No! I’m 46! I’m a business owner, run our household, have a hubby, 2 wonderful sons, and my mother here with us to take care of.
My goodness was I stupid. Careless. Risk taker. Dumb ass. Alcoholic. Addicted. Sad.
Luckily for me when I do quit I don’t suffer any withdrawal symptoms. In fact, quite the opposite. I immediately feel wonderful, calm, happy and fulfilled. When I have quit in the past years, attempting 30 days sober, i feel so amazing that by day 15 or 12 or 17 I say “I’ve got this! I can drink again! I can relax again! I can have FUN again!” Well guess what? Within a week I’m right back to where I was, if not worse.
Oh it’s progressed rapidly this past year.
Seems like everyone (darn near everyone) I know is a drinker. Some big drinkers like me. There’s no shortage. But then I see others that have only 1-2 drinks he whole night. I wish I could be them, but I don’t think it’s in me. Don’t think it’s possible.
The thought of giving up wine forever makes me nervous. Like id be losing my best friend. Losing friends I drink with. What will they think of me as a non drunk? Will I still like them? Who will I be friends with? What will I do?
What will I do with ALL THAT TIME I WASTED Daily??? Omg I’ve wasted countless hours drinking alone, with hubby, with friends. Countless hours hungover in bed or up but not truly present.
I don’t think I’ve been truly present for a few years. I’ve been detached. Extremely self absorbed. Extremely drunk and toxic.

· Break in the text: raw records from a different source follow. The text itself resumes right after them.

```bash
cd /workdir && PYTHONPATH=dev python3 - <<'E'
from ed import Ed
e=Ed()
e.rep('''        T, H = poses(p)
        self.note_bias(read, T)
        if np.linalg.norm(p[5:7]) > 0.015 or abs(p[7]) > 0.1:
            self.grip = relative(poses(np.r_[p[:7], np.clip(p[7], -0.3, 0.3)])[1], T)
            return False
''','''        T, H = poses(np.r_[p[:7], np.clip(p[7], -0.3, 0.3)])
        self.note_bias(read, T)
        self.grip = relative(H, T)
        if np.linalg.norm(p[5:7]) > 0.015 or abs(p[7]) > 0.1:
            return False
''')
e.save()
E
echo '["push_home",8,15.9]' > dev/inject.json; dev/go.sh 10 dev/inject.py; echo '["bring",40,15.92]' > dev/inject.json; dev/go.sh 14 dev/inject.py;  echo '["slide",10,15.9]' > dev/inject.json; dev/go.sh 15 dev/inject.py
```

Funny how alcohol does that. Gives you a false sense that you’re doing the right thing. That you are living the life – the world is your oyster. It’s a crock of shit. It’s addiction talking. I don’t like what it’s done to me and I refuse to be that person any longer.
I know for some of my friends it’s gonna be very difficult. They won’t understand. My hubby may not understand either. He should. He’s been abused for years due to my alcoholism. He’s the one that saw the real me. The real drunk. The bitch. I’m a lucky girl that he still loves me. He’s a wonderfully forgiving soul.
So here I am sober on January 3. Day 3. And we are committed to January with no alcohol. Our best friends are also going alcohol free. They don’t have drinking problems like we do. But I’d say they do still have party problems that are not healthy either. It’s good they are with us on this leg of the journey, but I’m uncertain of their response to me if I say I’m never drinking again. That scares me. They may never want to vacation with us again. I may become a boring old lady. What will I become?
That’s a great question. I know one thing for sure. I had lots of dreams as a younger person to be fit and gorgeous. Well, I was, then I started really heavy drinking around age 25. Wonder if I can get back to that body I was so proud of.
So down this road I go. Alone. But I hope hubby will continue to support and understand. This may need to be a forever thing.
I know there is a small group that can go 90 days alcohol free and then moderate. I don’t think that’s me. But I may be willing to give it a try. I would love it to work for me/us. I guess time will tell. 2-3 wines a week sounds like a joke to me right now. What would be the point? I wouldn’t get to fall down and puke on myself and wake up feeling like shit. That wouldn’t be any fun at all.